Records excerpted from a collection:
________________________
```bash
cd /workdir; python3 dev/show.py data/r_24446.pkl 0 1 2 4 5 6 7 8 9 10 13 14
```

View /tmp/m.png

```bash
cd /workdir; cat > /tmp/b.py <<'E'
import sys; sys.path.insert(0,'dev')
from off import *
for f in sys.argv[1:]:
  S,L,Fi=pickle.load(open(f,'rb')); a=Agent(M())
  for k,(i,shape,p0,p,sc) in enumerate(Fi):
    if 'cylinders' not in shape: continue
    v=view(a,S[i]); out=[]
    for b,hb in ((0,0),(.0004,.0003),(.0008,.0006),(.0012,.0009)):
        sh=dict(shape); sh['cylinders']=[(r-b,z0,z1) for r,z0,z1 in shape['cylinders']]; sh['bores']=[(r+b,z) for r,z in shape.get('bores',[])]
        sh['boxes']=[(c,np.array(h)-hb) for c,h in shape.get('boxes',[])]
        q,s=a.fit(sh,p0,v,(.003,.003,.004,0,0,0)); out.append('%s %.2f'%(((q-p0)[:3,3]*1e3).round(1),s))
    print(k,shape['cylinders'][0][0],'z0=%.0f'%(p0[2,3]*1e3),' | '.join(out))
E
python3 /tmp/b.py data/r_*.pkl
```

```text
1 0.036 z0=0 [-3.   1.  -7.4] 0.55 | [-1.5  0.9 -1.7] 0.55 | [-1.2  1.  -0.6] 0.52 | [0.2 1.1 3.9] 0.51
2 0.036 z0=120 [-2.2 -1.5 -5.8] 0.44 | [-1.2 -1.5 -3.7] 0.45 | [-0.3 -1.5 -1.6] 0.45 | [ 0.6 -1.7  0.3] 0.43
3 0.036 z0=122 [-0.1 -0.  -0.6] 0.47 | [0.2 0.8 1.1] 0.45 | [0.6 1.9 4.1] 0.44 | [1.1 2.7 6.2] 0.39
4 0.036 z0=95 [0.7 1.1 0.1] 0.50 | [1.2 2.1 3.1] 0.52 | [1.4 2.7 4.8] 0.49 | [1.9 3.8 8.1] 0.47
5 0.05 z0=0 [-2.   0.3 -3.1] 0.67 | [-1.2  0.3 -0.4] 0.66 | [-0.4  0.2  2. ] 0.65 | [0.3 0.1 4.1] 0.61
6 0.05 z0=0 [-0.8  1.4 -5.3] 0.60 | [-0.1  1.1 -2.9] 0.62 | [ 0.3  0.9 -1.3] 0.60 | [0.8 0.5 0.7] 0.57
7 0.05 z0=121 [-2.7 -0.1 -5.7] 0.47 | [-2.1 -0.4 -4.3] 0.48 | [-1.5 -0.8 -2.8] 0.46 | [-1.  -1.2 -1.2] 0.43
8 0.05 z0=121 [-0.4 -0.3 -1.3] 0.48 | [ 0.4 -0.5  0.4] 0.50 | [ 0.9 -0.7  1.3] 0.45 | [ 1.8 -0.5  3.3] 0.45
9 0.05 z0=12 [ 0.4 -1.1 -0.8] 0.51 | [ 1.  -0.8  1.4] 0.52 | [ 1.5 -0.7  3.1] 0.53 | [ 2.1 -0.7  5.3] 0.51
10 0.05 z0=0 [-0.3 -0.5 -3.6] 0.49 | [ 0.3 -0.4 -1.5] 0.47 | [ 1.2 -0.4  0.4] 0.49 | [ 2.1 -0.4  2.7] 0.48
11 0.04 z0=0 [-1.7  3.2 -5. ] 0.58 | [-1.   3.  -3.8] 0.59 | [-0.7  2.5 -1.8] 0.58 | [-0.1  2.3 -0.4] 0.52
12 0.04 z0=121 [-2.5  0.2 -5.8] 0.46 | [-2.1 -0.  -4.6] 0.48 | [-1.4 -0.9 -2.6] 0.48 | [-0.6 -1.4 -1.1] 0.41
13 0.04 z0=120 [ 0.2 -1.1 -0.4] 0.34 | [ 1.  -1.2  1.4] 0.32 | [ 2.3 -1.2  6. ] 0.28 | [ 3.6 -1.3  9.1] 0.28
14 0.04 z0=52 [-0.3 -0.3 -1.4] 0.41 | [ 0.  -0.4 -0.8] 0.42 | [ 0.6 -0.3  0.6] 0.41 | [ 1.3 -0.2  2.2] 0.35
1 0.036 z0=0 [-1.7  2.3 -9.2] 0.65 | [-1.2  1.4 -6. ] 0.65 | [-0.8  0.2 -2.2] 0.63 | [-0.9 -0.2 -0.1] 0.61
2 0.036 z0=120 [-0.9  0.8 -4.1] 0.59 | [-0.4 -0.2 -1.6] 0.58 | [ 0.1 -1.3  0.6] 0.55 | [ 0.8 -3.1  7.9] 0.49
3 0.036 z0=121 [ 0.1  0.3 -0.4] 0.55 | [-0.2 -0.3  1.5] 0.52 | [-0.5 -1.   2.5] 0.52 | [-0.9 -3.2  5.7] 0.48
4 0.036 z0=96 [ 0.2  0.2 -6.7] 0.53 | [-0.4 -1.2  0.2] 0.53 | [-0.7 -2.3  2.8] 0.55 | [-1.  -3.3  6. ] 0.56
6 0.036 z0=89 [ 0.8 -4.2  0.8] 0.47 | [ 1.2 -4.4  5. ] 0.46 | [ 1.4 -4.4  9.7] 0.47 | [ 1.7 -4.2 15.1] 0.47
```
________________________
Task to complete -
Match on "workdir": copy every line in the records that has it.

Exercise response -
cd /workdir; python3 dev/show.py data/r_24446.pkl 0 1 2 4 5 6 7 8 9 10 13 14
cd /workdir; cat > /tmp/b.py <<'E'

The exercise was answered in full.